Vierzig Jahre liegen zwischen den beiden hier besprochenen Versionen. Die erste beginnt noch ganz akustisch, dann setzt, samtweich im Klang, die Elektrogitarre von Richard Thompson (*1949) ein. Er war neben Sandy Danny eine der prägenden Figuren der Band und gilt heute als einer der großen Gitarristen der Epoche. Die Gitarre war um 1965 noch das Leitinstrument schlechthin, Virtuosen entlockten ihr unerhörte Klänge.
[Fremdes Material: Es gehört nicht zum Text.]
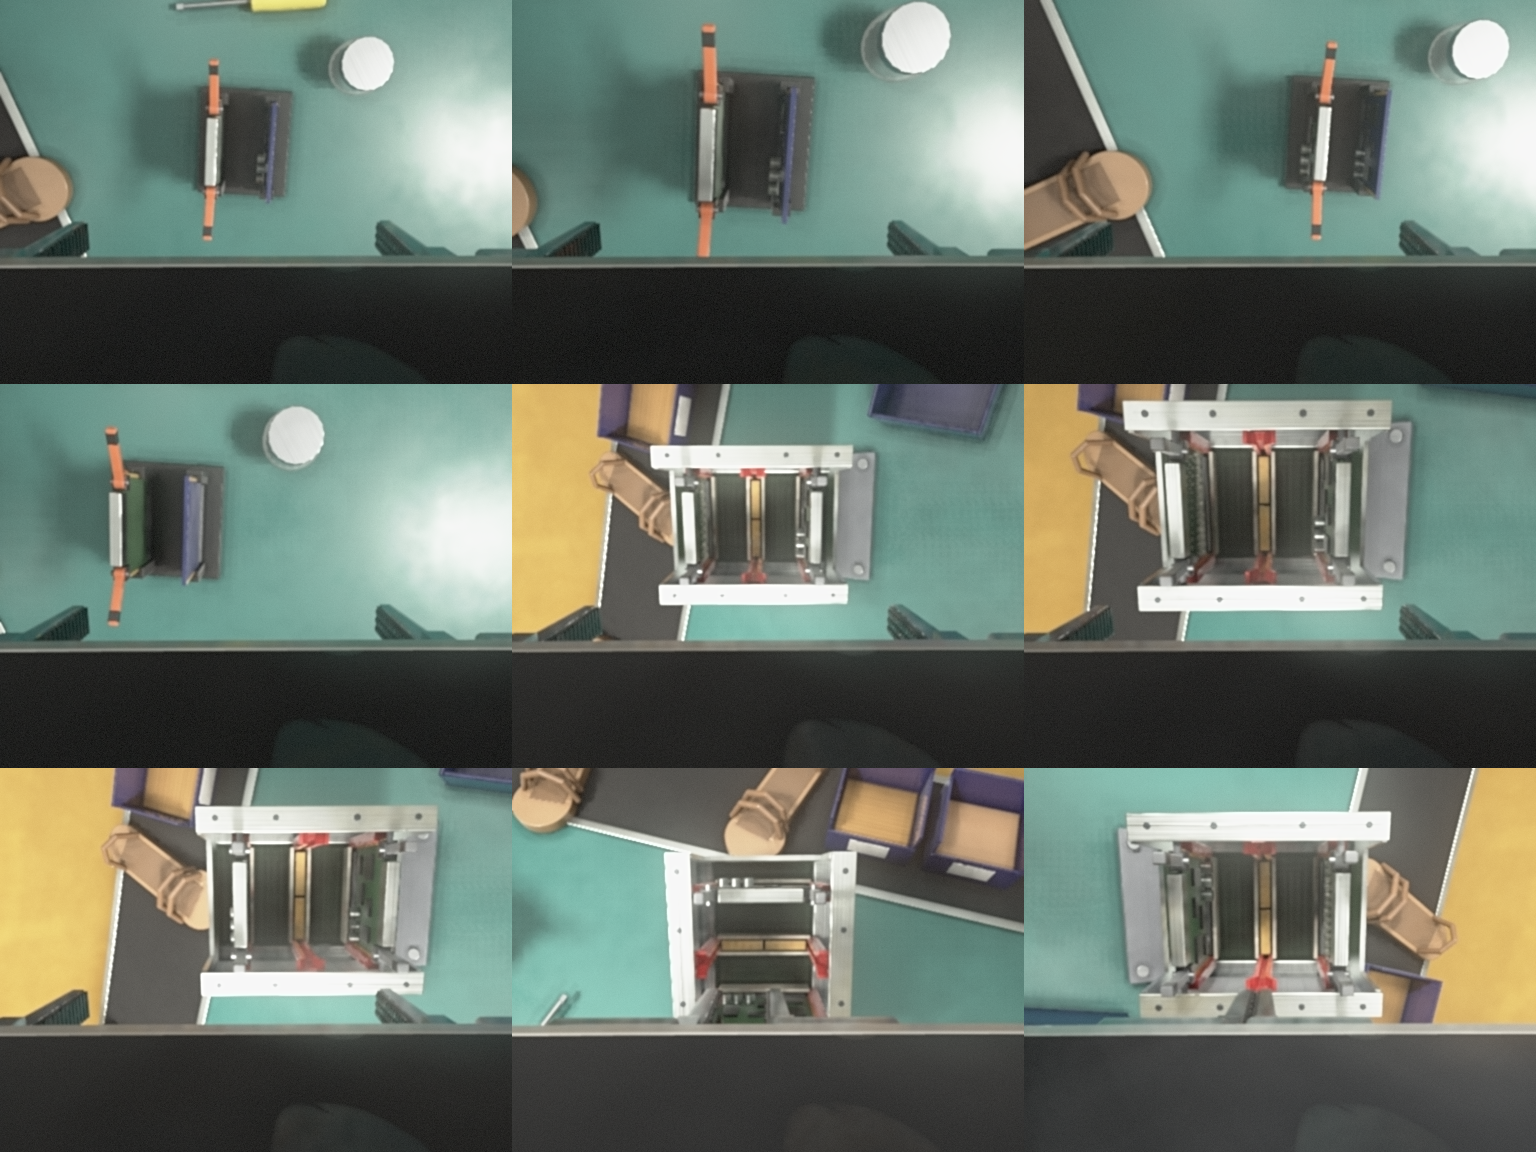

Das gilt für Jimi Hendrix, aber auch für Musiker, die der akustischen Gitarre treu blieben wie Bert Jansch (1943 bis 2011) bei „Pentangle“; auch er heute hochgefeiert für seine Kunst. Um die richtige Gitarre – akustisch oder elektrisch – gab es Glaubenskämpfe. Hört man die „Pentangle“-Aufnahme von 2007, dann ist das kaum mehr vorstellbar. Für die immer noch eindrucksvolle Stimme von Jaqui McShee wird ein sympathischer Teppich ausgelegt, mehr muss man zu der Band (die nur noch so heißt wie die frühere) nicht sagen.

Wir ahnen den Untergang

„She Moves Through the Fair“ ist eine Schauerballade. Dabei handelt es sich um ein Lied oder ein Gedicht, in dem die Toten die Lebenden zur unheimlichen Hochzeit rufen, wie wir es im Deutschen von Gottfried August Bürgers „Lenore“ kennen: „Lenore fuhr um’s Morgenrot / Empor aus schweren Träumen: / ‚Bist untreu, Wilhelm, oder tot? / Wie lange willst du säumen?‘“ Das ging auf englische, irische, schottische Vorbilder zurück. Auf der Grundlage von Volksliedern wurde „She Moved Through the Fair“ von Padraic Colum (1881 bis 1972) verfasst. Er sammelte irische Volksweisen, wie Herder die „Stimmen der Völker in Liedern“ und Arnim und Brentano „Des Knaben Wunderhorn“. Im Gedächtnis geblieben ist Colum sonst nur mit der einzigen Zeile „As in wild earth a grecian vase“, die William Butler Yeats rühmte, wie Joyce im „Ulysses“ erzählt. Die Geschichte wird in den knappsten Umrissen erzählt, beide Liedversionen gehen frei mit dem Text um.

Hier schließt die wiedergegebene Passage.